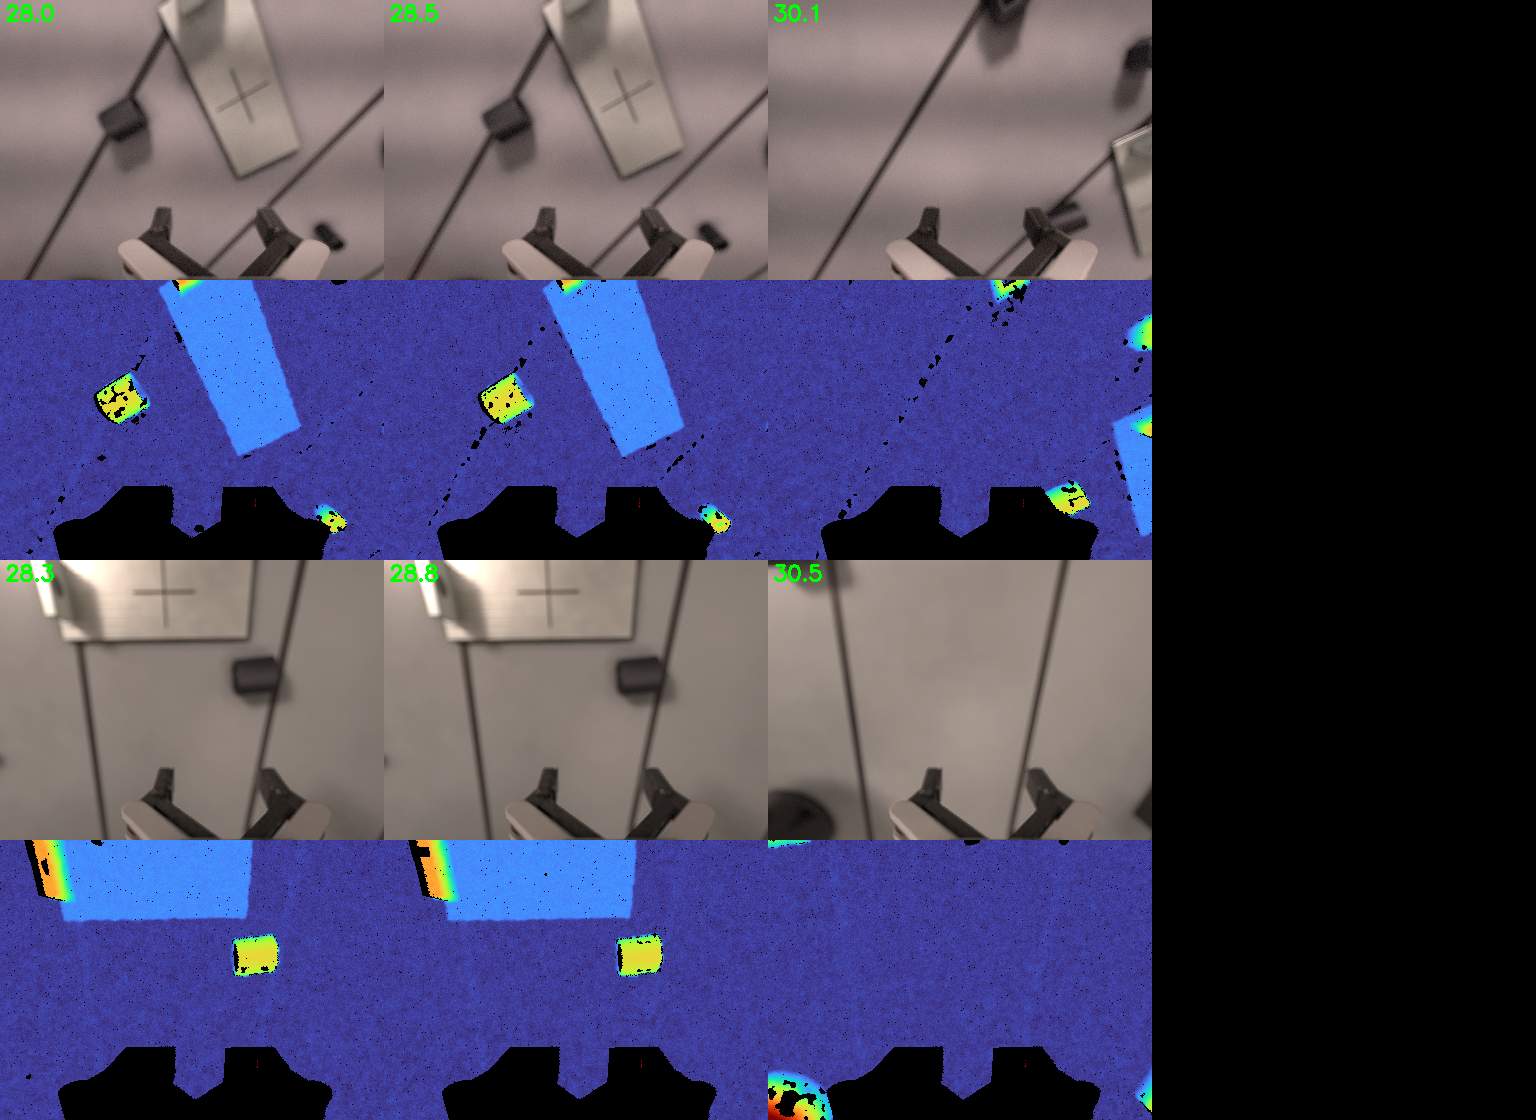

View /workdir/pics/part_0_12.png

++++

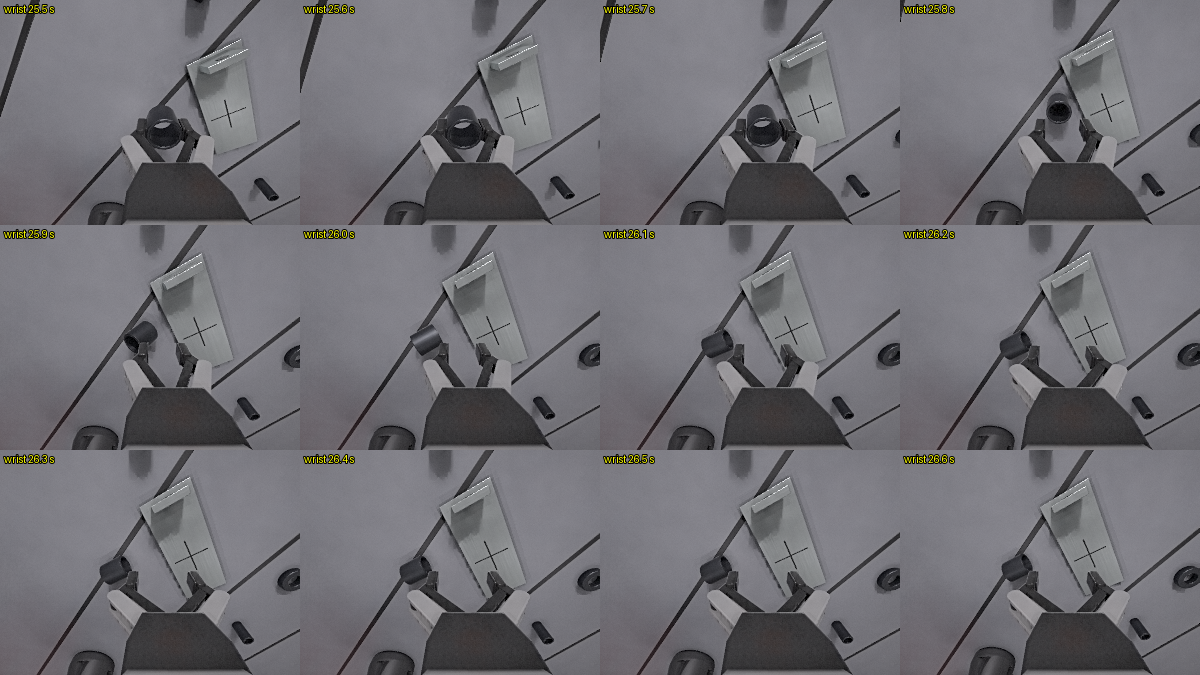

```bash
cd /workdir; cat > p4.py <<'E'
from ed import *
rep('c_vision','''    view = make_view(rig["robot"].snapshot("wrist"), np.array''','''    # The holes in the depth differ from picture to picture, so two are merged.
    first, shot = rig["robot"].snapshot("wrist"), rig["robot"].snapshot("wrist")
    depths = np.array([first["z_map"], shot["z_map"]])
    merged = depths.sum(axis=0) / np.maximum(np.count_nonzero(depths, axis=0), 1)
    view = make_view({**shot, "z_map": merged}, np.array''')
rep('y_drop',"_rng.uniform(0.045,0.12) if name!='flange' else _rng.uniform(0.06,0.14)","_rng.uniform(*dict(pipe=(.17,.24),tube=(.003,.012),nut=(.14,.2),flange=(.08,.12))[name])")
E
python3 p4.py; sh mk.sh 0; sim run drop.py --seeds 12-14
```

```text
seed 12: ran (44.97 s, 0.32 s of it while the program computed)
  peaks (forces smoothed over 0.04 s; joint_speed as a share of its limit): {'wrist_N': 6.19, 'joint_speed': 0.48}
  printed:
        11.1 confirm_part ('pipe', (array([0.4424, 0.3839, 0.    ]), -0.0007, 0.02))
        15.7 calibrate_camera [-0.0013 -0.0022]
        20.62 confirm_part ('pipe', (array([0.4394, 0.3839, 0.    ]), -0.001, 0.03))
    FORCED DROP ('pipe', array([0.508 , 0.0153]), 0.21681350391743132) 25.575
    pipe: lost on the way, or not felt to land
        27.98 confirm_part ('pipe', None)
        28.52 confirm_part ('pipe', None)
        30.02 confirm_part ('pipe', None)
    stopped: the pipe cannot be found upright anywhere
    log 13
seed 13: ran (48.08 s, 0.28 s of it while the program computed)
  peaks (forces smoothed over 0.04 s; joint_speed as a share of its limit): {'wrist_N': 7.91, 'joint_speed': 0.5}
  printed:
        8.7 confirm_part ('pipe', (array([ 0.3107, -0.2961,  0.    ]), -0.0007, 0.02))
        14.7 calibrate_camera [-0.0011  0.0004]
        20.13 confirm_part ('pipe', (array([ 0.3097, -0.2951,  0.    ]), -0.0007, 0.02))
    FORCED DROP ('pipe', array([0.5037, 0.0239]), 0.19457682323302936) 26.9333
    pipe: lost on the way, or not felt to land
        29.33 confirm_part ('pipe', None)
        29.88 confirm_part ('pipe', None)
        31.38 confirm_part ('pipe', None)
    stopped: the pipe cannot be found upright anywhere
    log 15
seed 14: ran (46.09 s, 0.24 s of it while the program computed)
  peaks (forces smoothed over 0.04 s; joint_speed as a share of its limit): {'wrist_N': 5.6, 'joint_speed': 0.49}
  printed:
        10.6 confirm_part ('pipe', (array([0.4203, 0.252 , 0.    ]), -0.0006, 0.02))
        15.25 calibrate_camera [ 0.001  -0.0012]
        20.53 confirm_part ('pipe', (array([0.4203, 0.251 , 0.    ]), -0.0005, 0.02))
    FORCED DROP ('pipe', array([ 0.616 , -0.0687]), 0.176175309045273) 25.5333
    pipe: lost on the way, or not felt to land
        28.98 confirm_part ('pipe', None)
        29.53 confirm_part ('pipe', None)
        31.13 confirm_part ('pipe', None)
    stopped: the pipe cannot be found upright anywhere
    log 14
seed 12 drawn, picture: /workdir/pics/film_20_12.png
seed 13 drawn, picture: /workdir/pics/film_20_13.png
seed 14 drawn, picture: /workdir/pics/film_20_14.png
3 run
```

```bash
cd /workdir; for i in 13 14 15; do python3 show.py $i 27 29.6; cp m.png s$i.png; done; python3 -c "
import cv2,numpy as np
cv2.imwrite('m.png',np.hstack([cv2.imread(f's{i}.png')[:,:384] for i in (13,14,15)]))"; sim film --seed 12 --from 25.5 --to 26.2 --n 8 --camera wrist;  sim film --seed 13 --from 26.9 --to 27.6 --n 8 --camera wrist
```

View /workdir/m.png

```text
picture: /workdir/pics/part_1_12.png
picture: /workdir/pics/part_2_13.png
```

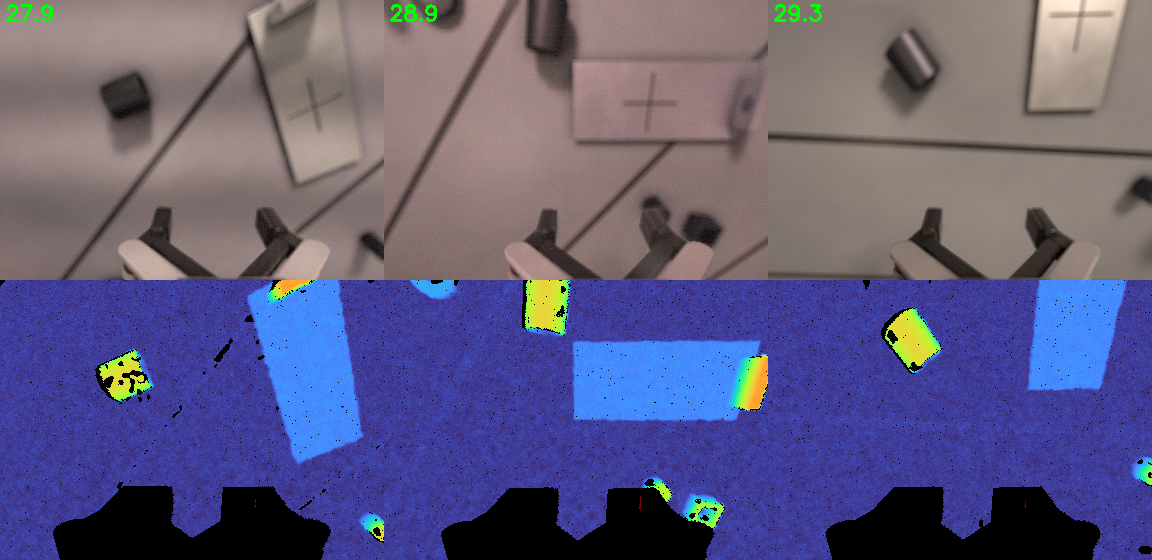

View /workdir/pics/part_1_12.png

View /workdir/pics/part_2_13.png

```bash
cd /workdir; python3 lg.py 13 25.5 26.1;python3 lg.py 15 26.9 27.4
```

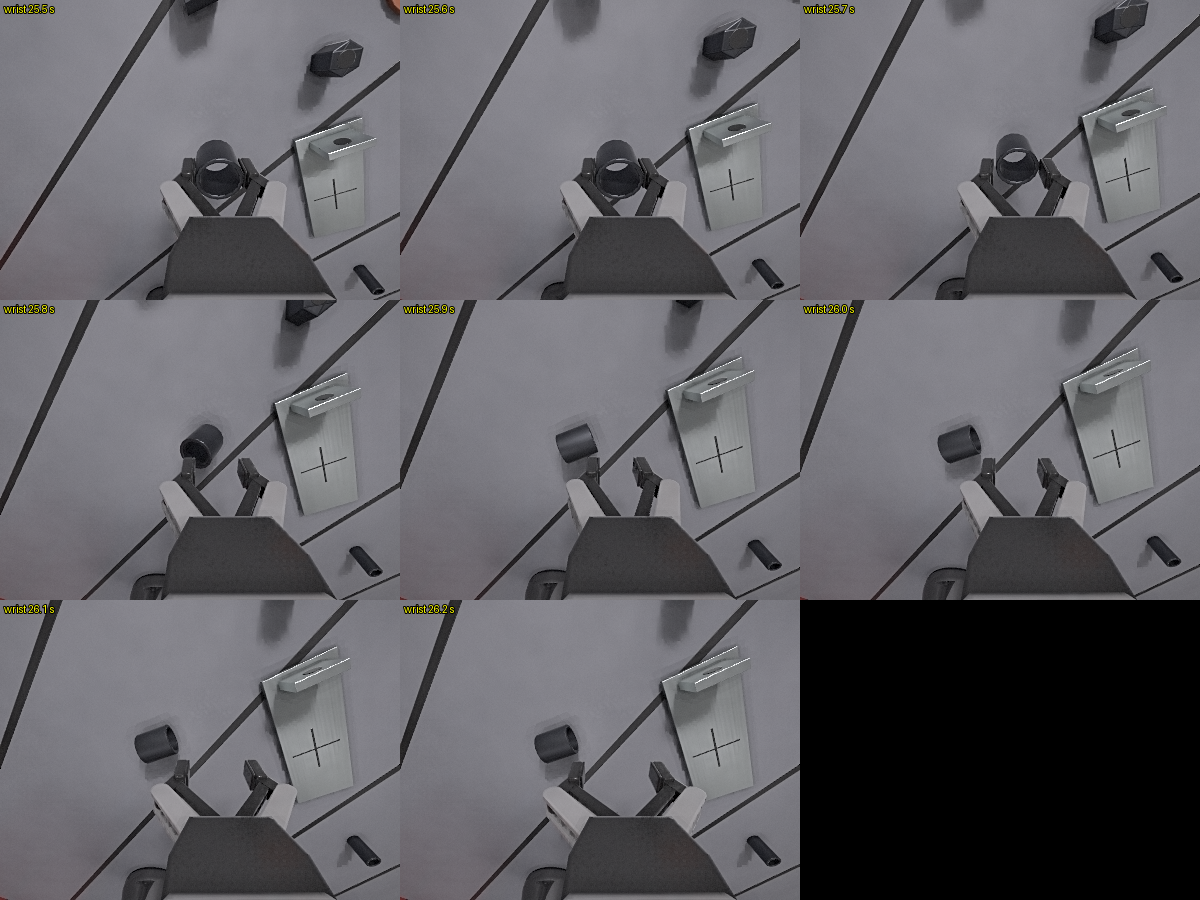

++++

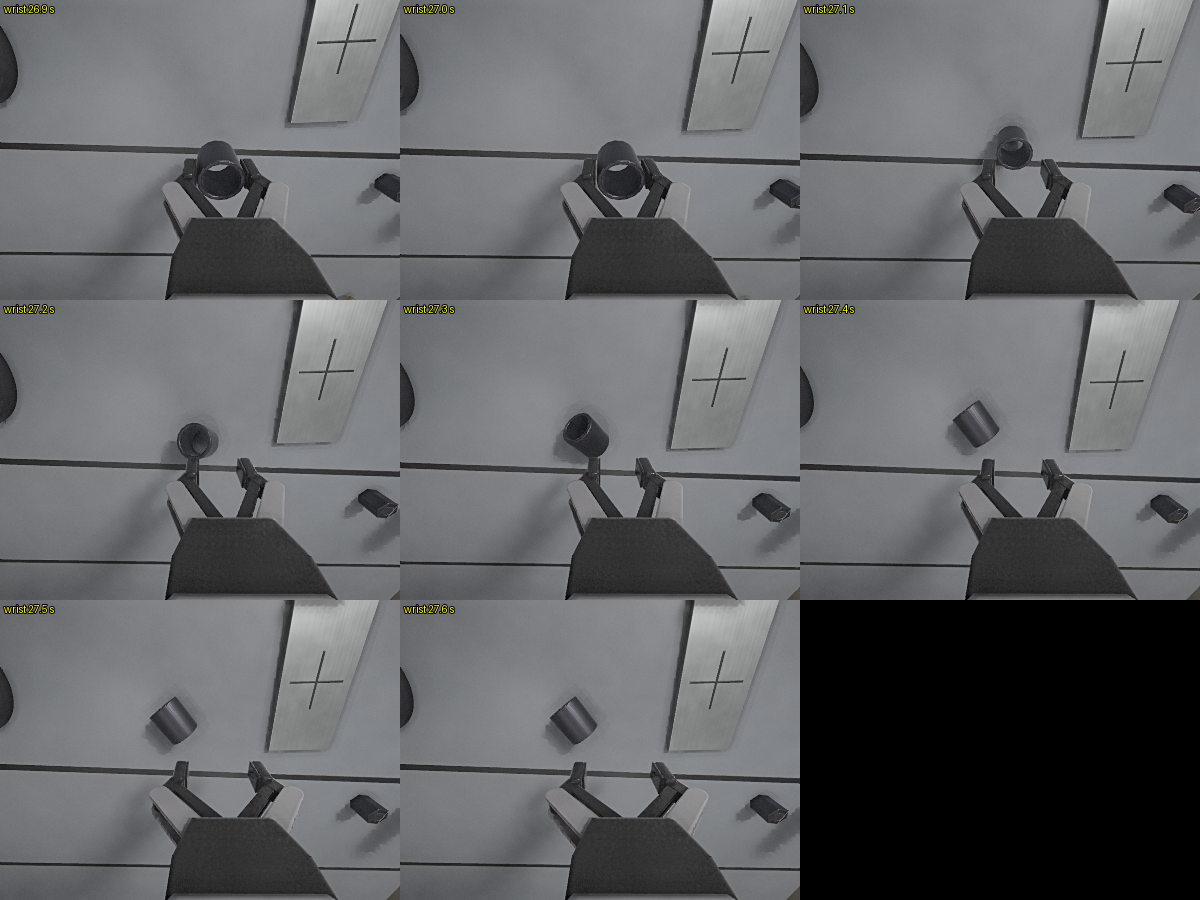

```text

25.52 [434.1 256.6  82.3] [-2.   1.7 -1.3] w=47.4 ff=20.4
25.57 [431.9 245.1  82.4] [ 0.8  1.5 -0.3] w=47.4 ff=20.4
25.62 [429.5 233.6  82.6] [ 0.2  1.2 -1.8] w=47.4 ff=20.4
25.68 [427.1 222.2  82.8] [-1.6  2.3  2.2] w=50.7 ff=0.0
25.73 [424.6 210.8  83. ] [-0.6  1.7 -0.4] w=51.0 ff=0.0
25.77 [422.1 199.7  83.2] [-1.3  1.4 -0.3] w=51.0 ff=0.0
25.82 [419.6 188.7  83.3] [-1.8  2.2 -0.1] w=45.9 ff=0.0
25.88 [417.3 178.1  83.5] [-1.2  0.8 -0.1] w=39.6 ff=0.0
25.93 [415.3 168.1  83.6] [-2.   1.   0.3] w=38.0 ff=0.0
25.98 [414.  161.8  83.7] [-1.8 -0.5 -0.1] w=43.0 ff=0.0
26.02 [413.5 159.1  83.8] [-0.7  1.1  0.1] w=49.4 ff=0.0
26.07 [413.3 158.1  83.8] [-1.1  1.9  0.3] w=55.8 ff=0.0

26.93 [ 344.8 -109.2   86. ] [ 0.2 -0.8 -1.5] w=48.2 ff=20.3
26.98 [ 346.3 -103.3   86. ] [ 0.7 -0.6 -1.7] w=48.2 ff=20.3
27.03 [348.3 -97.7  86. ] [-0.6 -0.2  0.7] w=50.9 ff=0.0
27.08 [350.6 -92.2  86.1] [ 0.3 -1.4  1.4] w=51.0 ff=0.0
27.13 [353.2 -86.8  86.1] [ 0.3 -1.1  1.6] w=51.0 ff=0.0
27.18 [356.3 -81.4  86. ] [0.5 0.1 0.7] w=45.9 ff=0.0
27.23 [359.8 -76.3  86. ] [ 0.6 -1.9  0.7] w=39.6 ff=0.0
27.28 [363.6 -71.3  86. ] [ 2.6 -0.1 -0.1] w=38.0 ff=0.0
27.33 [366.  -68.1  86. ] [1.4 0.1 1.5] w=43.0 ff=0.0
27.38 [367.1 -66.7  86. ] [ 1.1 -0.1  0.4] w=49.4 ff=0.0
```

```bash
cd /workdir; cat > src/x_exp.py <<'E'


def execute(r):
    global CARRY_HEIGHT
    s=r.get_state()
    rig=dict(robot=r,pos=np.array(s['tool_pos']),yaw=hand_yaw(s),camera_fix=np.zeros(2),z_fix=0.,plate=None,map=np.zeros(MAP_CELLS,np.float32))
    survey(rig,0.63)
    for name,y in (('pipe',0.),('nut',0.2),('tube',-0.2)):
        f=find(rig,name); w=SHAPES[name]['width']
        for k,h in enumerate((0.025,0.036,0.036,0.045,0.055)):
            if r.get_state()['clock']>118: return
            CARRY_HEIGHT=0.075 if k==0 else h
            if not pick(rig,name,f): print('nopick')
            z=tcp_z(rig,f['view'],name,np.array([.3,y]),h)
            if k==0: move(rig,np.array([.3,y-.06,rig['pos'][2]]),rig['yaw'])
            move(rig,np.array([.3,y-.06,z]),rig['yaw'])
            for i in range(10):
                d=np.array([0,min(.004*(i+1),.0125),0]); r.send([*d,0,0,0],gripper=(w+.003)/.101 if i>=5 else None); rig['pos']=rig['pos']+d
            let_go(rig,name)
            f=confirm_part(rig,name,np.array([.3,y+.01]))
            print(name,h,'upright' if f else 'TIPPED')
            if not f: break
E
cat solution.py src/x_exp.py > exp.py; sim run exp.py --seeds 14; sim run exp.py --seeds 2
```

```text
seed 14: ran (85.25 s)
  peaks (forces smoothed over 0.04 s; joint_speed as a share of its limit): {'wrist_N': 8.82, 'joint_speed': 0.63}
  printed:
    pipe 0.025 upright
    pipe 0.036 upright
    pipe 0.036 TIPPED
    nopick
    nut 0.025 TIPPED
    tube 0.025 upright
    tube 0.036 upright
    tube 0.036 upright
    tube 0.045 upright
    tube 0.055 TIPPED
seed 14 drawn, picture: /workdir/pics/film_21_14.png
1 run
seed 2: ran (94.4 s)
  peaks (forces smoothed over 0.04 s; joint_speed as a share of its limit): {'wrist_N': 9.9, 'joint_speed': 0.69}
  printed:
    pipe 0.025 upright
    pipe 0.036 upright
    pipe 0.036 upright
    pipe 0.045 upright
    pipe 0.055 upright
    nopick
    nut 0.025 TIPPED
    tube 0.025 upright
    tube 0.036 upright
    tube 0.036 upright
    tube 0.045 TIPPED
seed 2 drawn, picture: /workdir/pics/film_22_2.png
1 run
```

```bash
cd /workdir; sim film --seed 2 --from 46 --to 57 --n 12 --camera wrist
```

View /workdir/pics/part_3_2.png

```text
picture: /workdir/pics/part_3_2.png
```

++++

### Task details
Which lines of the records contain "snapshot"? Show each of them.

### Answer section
rep('c_vision','''    view = make_view(rig["robot"].snapshot("wrist"), np.array''','''    # The holes in the depth differ from picture to picture, so two are merged.
    first, shot = rig["robot"].snapshot("wrist"), rig["robot"].snapshot("wrist")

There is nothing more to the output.